Darn right we do, as long as the grandparents aren't excessively demanding hugs or kisses or asking for them at inappropriate times or in inappropriate situations. And none of their grandparents have done so, so yeah, they are expected to acknowledge and return the affection they are being shown whether they feel like it or not.
Quote:
Originally Posted by emm74
Personally, I think it's ok for a kid to say no sometimes. In this case, a shrug may have been a less than gracious way to say "I don't want to talk about the movie right now" than was preferred but I don't consider it disrespectful. But to the extent it was, Granny was equally disrespectful by trying to demand an answer from a kid who clearly wasn't in a mood to talk at that moment. Respect should be a mutual thing and not something that the young are expected only to give and not get.
You speak as if it's a symmetrical relationship. Maybe it is in your family but certainly not in ours. Our children's grandparents have broad discretion to insist our children show them proper respect. This right did not vest from earning my children's respect but from their innate status as familial authority figures and half a century of parenting experience.

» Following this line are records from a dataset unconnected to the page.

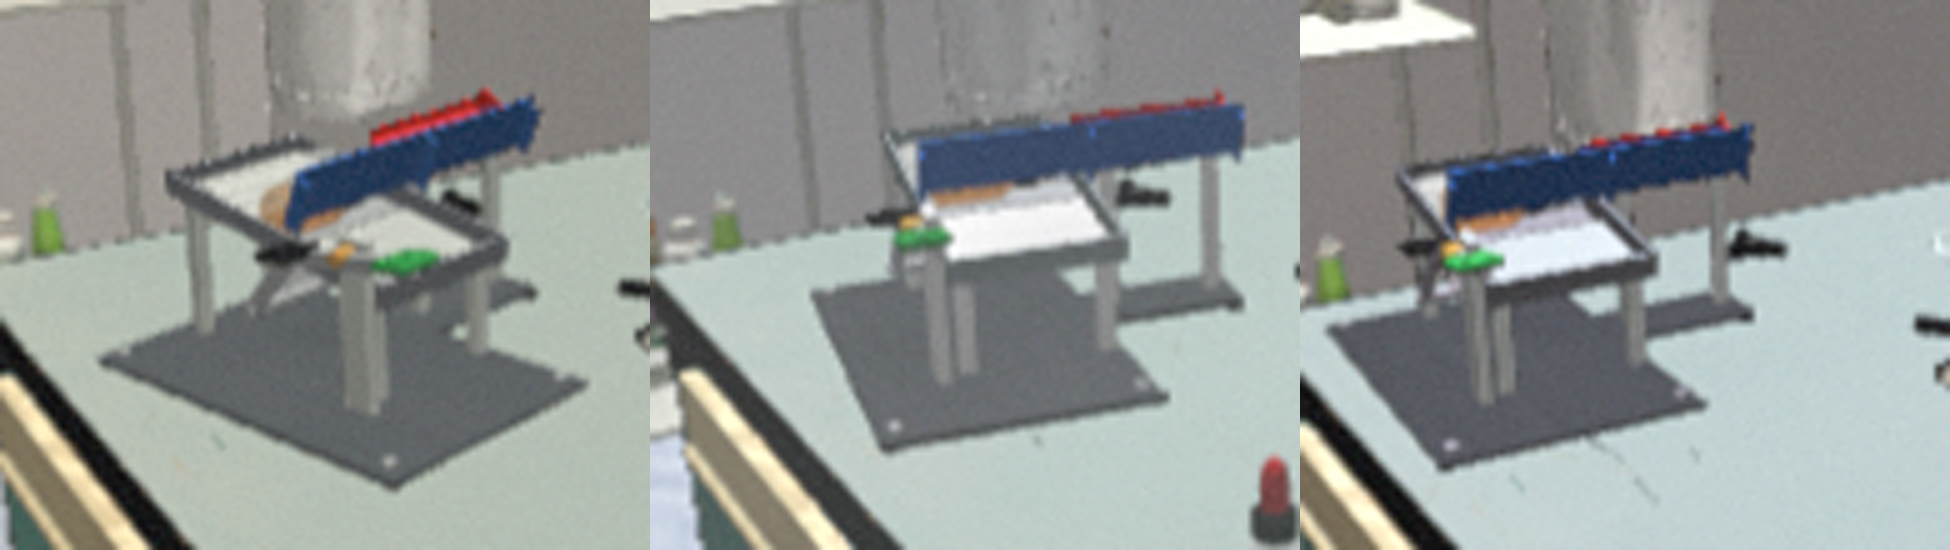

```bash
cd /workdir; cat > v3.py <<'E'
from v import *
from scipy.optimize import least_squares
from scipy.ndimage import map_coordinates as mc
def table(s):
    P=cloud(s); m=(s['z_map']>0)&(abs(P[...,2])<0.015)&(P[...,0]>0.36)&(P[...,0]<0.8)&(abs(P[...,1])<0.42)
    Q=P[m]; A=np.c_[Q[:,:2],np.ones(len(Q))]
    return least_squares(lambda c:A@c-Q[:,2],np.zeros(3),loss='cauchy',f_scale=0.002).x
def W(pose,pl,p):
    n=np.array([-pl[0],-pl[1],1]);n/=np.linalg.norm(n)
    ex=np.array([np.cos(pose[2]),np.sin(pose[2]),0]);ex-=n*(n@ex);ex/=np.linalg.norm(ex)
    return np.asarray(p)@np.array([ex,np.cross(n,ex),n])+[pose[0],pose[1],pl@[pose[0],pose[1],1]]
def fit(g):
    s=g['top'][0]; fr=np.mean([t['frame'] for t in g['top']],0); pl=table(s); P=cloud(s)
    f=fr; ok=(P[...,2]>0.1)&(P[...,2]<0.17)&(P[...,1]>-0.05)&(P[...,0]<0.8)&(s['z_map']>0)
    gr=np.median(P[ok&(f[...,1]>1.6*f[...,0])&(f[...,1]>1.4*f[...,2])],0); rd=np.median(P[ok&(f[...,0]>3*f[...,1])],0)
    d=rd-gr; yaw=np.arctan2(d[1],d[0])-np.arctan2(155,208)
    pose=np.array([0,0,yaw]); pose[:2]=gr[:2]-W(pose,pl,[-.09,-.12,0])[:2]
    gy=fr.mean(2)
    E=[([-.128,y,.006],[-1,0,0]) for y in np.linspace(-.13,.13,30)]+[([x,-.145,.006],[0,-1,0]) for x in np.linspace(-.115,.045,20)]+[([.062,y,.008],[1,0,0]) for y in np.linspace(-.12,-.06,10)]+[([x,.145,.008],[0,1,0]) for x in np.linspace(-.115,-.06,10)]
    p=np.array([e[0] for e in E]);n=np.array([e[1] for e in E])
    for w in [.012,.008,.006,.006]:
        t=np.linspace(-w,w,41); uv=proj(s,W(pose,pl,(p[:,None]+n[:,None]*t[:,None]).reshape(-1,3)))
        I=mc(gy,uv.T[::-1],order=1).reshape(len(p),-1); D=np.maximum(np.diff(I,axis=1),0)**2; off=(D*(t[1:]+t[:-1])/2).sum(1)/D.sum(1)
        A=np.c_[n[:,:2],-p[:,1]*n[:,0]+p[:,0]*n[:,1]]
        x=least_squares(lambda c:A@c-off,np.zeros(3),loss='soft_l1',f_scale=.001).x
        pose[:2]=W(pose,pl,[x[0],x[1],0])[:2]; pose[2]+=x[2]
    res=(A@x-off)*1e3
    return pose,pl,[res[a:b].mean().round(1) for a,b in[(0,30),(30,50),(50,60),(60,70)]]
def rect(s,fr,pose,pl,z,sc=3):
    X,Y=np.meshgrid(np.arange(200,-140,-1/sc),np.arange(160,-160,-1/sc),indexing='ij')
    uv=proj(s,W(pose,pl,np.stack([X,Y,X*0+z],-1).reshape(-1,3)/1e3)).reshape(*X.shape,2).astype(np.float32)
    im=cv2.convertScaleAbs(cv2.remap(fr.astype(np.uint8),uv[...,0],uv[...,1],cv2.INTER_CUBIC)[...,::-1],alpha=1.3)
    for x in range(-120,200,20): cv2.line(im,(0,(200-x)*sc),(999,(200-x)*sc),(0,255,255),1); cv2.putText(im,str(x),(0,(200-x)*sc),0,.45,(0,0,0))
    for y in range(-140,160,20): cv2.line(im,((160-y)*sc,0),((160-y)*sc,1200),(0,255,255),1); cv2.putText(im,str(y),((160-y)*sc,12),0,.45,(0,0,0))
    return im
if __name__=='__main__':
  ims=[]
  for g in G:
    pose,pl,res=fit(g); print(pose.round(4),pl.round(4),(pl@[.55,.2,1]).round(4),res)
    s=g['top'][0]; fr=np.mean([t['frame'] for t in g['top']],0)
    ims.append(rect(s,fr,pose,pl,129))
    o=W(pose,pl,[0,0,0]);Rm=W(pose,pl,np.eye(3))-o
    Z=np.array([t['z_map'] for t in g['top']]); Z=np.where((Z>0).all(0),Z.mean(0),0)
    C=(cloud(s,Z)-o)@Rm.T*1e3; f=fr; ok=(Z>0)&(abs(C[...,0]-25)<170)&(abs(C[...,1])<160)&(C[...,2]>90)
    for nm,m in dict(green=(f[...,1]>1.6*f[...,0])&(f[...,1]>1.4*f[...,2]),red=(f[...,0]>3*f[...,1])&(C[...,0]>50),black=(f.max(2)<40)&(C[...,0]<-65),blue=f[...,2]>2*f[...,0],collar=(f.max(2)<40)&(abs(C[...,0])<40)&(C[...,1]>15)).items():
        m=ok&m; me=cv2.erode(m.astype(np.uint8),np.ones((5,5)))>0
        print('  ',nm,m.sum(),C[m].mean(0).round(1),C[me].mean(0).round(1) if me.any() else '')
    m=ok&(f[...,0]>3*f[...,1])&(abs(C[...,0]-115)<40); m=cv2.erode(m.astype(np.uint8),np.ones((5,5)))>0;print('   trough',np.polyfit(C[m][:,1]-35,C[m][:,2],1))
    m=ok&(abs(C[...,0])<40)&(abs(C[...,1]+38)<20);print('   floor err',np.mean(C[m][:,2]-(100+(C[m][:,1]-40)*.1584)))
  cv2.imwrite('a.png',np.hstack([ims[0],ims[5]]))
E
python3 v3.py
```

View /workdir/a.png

Yes the daughter was rude. Yes the father over reacted. A tone of hey young one, we respond to inquiries , so maybe you can politely answer your grandma's sincere inquiry? Thank you.
Then maybe let it sink in.
My adult nephew has spent his life being dismissive. He brags about much...And most of us tune him out. He taught us how to treat him.
Interesting. So I'm getting that most of you agree that my daughter owed her grandmother the courtesy of answering her, and that to not answer her was misbehavior. I may have to rethink my view then. Last night I remember being fairly adamant that while our daughter was obligated to answer to me or her father, she had no such obligation to grandma, who is merely a guest in our house, and not a member of the household that our daughter is beholden to.
Whoah. Seriously?
Quote:
Originally Posted by pkbab5
But if most of you are thinking that she is obligated to be nice to grandma,
She needs to be respectful - which means, NOT rude. I can't imagine not teaching a child to be respectful to her elders, and CERTAINLY to her grandparents. I'm gobsmacked.
I'm gobsmacked too. "A shrug is a response?" a rude one. And not acceptable to someone's grandmother. I can't believe this is even considered an option. I'm as liberal and "modern" as they come, but common decency never goes out of style
Darn right we do, as long as the grandparents aren't excessively demanding hugs or kisses or asking for them at inappropriate times or in inappropriate situations. And none of their grandparents have done so, so yeah, they are expected to acknowledge and return the affection they are being shown whether they feel like it or not.
Speak for yourself.
Many of us understand that teaching children they must physically "return the affection they are shown, whether they feel like it or not " is a concerning, and potentially dangerous lesson.
Totally different than having good manners or respecting others.
Many of us understand that teaching children they must physically "return the affection they are shown, whether they feel like it or not " is a concerning, and potentially dangerous lesson.
Totally different than having good manners or respecting others.
Exactly what is dangerous and concerning about hugging your grandparents back when they hug you?
Exactly what is dangerous and concerning about hugging your grandparents back when they hug you?
That wasn't what was said and you know it.
Being forced to hug and/or kiss someone you don't feel comfortable with or when you are not feeling comfortable in the situation teaches children to ignore their instincts and reinforces that there are people who are allowed to touch you in ways that don't make you feel good.